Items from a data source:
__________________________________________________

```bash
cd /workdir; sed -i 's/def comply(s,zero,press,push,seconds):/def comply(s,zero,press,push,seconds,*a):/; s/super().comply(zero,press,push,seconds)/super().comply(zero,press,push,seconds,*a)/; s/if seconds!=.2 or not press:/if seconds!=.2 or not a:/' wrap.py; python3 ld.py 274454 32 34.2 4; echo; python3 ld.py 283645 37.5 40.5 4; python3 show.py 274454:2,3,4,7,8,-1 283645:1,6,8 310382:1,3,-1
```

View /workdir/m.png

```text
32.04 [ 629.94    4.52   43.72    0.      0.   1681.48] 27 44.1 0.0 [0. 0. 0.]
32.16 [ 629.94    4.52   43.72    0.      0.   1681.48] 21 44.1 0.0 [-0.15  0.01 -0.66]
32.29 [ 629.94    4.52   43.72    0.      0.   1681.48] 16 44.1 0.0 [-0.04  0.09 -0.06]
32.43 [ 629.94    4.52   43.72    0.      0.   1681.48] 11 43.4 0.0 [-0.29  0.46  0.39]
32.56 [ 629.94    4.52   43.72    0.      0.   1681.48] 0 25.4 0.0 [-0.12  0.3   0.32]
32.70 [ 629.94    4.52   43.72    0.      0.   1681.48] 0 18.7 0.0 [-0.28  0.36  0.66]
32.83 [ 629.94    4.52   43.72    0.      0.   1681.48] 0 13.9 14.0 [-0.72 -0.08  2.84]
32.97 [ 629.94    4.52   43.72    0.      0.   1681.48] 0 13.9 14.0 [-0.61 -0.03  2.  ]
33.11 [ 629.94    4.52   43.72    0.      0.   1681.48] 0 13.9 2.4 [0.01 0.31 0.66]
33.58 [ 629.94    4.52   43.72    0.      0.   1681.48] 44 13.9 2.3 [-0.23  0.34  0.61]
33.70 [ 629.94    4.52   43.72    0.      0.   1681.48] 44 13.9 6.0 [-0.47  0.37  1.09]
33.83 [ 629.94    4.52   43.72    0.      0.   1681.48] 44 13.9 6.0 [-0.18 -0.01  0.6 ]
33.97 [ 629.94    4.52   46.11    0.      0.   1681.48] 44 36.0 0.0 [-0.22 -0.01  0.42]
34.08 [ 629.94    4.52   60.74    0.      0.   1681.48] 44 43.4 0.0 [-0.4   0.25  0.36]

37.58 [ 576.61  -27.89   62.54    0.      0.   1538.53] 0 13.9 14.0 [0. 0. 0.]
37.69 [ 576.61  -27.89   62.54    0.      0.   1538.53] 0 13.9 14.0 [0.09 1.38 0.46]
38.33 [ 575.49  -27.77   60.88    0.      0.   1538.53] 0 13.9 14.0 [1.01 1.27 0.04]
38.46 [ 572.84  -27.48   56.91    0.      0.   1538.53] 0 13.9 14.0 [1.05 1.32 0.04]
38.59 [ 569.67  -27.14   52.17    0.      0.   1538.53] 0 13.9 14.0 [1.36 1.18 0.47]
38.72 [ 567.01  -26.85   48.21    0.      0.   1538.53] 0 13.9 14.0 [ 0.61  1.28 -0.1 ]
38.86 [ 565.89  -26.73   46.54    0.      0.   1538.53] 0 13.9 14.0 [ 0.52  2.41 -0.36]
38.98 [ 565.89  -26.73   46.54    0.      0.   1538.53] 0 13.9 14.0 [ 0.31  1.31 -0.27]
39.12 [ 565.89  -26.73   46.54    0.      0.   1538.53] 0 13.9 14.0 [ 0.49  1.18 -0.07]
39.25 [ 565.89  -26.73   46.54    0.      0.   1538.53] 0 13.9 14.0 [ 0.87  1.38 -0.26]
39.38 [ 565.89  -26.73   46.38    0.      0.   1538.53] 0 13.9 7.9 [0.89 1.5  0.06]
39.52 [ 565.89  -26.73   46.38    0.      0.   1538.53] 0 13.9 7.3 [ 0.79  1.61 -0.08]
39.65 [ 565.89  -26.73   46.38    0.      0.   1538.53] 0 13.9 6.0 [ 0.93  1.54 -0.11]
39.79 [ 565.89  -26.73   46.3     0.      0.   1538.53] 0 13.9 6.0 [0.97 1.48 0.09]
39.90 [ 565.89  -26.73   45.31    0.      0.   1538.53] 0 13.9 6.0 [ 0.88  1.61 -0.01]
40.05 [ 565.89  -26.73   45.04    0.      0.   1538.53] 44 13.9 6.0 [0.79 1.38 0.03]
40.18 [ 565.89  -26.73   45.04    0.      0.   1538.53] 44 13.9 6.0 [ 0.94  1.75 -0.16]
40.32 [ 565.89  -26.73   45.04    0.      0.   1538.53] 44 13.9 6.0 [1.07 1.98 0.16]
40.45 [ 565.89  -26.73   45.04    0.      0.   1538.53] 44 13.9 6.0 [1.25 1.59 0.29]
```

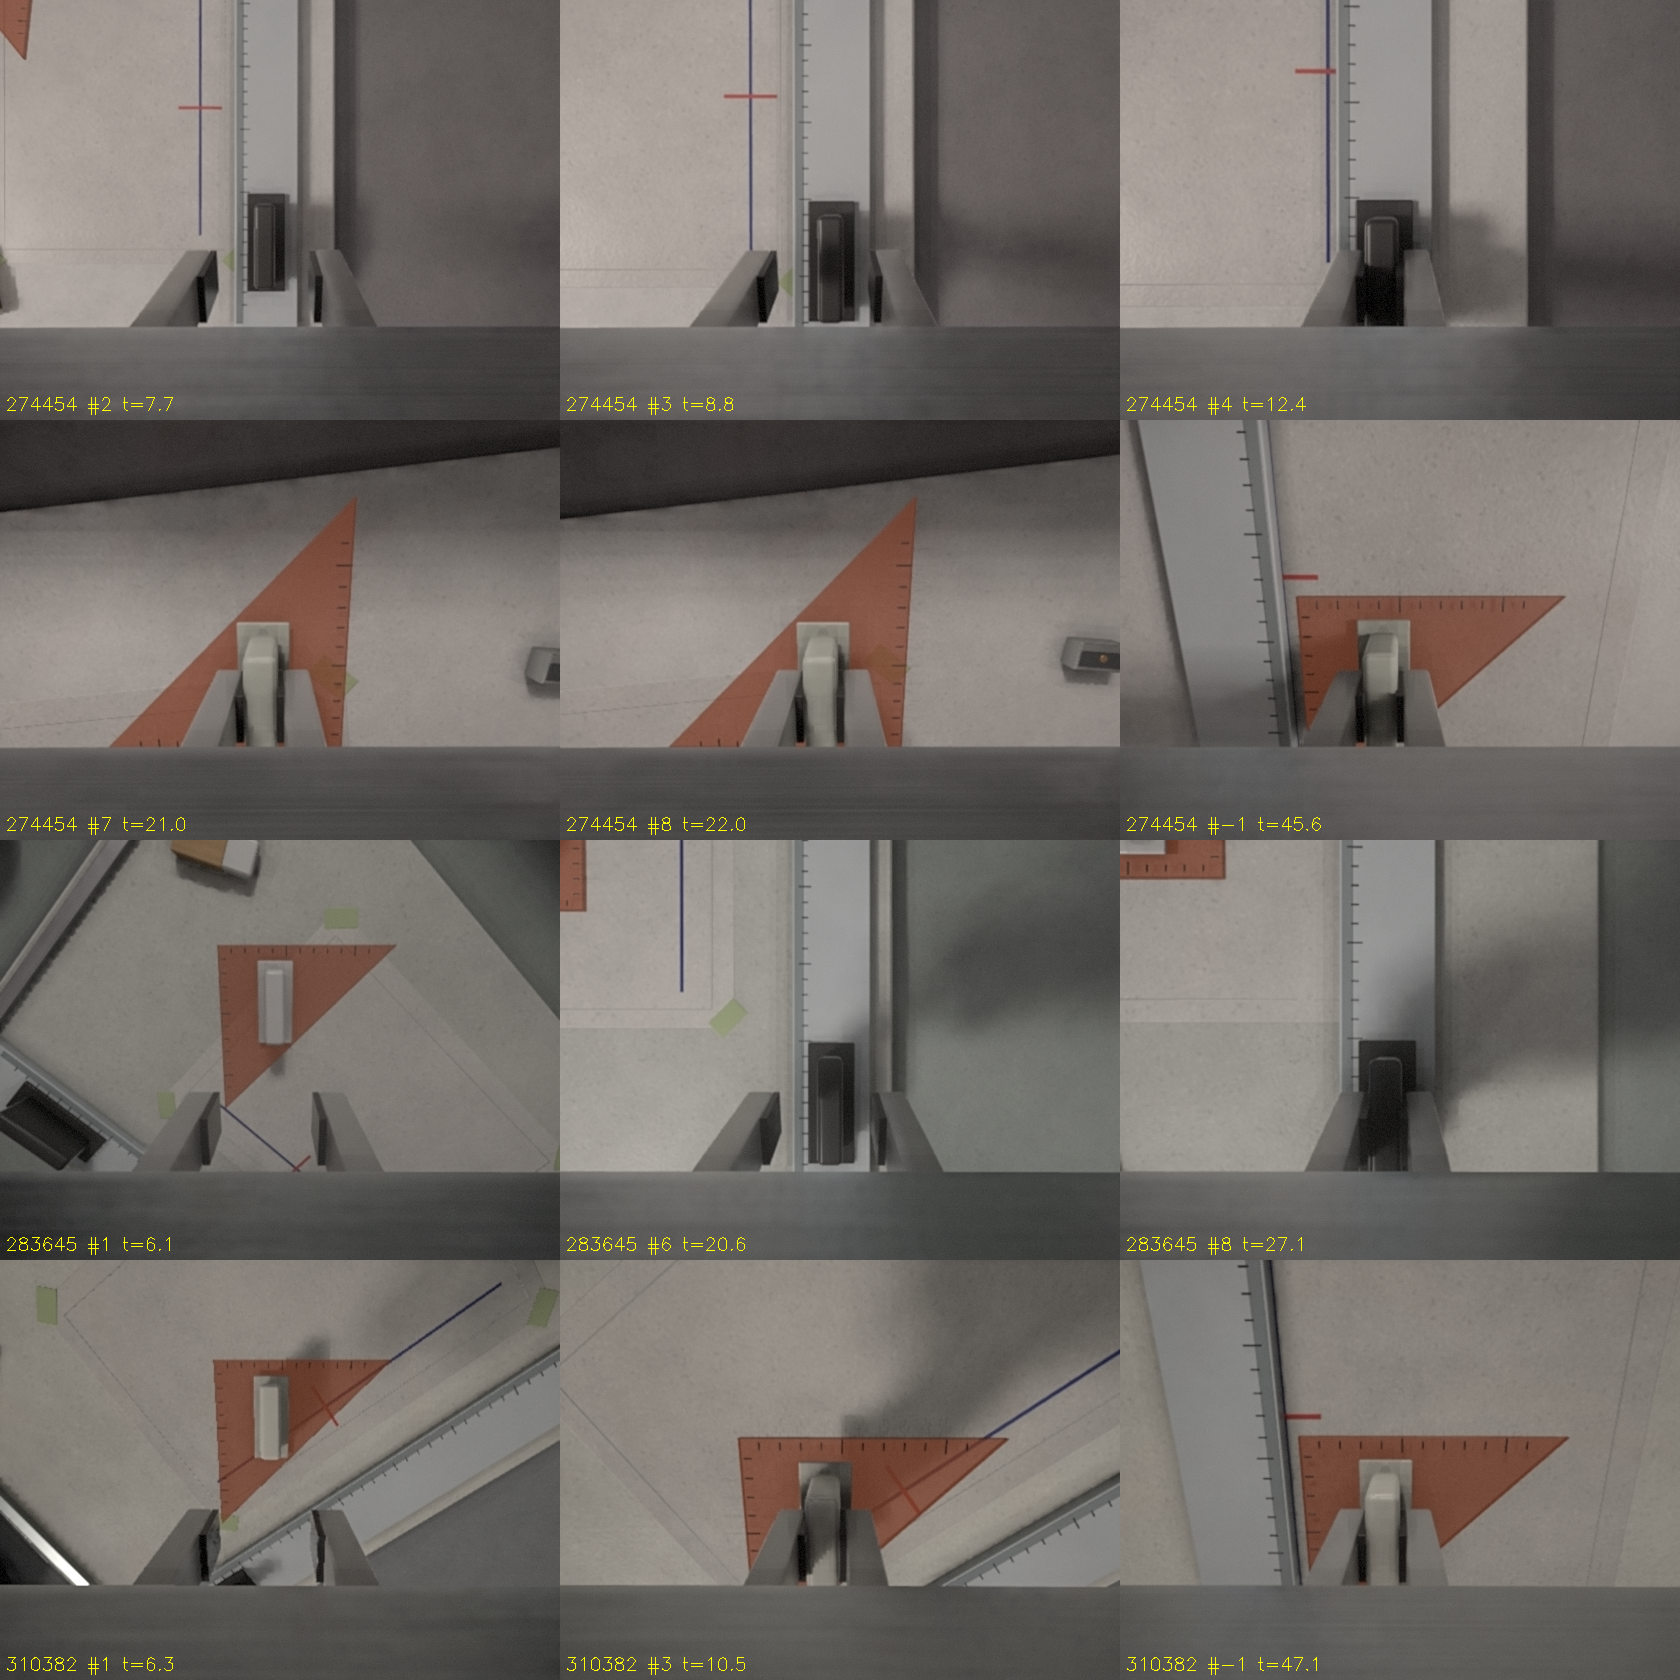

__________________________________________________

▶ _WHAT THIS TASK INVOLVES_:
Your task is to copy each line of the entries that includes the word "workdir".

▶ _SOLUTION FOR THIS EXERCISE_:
cd /workdir; sed -i 's/def comply(s,zero,press,push,seconds):/def comply(s,zero,press,push,seconds,*a):/; s/super().comply(zero,press,push,seconds)/super().comply(zero,press,push,seconds,*a)/; s/if seconds!=.2 or not press:/if seconds!=.2 or not a:/' wrap.py; python3 ld.py 274454 32 34.2 4; echo; python3 ld.py 283645 37.5 40.5 4; python3 show.py 274454:2,3,4,7,8,-1 283645:1,6,8 310382:1,3,-1
View /workdir/m.png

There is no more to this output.